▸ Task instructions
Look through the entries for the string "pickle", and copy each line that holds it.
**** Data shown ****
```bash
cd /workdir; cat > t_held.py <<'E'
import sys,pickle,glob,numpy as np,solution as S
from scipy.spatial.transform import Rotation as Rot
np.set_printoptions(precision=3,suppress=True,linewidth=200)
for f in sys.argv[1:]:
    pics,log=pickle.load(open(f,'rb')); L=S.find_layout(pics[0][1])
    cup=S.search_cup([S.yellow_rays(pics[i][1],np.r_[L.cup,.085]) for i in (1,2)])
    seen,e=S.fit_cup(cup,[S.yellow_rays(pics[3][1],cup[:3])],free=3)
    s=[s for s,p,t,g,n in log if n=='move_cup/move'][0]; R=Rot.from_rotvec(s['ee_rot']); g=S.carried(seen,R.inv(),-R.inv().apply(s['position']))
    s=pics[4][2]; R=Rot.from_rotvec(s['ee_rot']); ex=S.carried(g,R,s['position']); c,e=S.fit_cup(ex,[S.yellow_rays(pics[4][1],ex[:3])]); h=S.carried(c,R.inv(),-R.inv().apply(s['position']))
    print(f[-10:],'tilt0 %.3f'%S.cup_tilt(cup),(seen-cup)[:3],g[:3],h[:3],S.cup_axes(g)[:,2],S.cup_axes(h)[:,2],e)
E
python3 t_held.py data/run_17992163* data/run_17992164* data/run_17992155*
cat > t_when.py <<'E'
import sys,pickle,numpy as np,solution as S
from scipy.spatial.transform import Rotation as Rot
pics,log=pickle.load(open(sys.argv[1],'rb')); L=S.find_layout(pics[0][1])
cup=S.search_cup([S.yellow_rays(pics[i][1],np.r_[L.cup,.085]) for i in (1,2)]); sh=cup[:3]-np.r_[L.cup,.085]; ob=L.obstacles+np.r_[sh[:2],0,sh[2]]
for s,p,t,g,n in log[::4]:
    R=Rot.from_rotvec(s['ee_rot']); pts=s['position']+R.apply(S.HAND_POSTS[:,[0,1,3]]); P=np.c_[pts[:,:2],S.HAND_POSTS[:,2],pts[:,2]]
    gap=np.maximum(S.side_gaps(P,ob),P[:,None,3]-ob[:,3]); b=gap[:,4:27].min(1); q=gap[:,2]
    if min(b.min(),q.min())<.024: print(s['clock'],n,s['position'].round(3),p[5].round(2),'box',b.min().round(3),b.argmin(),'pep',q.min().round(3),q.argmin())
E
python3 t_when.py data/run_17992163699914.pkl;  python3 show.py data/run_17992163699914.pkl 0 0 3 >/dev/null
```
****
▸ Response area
import sys,pickle,glob,numpy as np,solution as S
    pics,log=pickle.load(open(f,'rb')); L=S.find_layout(pics[0][1])
import sys,pickle,numpy as np,solution as S
pics,log=pickle.load(open(sys.argv[1],'rb')); L=S.find_layout(pics[0][1])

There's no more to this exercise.